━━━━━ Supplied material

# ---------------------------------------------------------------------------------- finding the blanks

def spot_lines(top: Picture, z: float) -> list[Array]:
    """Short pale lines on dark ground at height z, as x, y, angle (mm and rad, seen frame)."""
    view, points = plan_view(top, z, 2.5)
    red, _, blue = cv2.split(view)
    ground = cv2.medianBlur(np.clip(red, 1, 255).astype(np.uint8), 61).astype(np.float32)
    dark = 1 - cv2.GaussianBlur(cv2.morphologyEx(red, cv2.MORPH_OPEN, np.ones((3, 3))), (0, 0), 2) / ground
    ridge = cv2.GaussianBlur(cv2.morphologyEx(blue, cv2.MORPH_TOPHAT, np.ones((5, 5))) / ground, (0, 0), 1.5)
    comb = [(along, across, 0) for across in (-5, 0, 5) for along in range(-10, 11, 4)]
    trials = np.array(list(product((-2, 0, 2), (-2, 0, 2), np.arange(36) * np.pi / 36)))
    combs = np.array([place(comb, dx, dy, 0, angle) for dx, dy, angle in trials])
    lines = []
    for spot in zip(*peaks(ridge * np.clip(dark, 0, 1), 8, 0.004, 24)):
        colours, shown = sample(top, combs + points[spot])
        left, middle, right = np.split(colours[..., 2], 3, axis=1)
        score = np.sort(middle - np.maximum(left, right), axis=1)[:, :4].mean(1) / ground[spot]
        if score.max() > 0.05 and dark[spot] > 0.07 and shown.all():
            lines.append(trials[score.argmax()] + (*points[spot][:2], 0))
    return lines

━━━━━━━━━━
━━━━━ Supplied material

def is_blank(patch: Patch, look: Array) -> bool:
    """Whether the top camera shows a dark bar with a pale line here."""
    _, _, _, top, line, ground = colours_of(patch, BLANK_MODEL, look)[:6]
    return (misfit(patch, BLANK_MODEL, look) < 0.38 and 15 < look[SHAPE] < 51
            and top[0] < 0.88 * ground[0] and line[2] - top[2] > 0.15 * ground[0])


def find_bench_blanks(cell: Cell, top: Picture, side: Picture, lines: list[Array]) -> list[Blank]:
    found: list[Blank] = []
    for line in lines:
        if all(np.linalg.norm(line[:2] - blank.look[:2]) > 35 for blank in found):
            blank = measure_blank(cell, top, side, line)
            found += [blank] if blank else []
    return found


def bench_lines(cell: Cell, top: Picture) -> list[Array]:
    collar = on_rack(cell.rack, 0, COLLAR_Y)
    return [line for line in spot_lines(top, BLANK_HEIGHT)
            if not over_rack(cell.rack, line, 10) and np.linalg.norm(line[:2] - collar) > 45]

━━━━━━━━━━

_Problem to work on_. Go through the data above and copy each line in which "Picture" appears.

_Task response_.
def spot_lines(top: Picture, z: float) -> list[Array]:
def find_bench_blanks(cell: Cell, top: Picture, side: Picture, lines: list[Array]) -> list[Blank]:
def bench_lines(cell: Cell, top: Picture) -> list[Array]:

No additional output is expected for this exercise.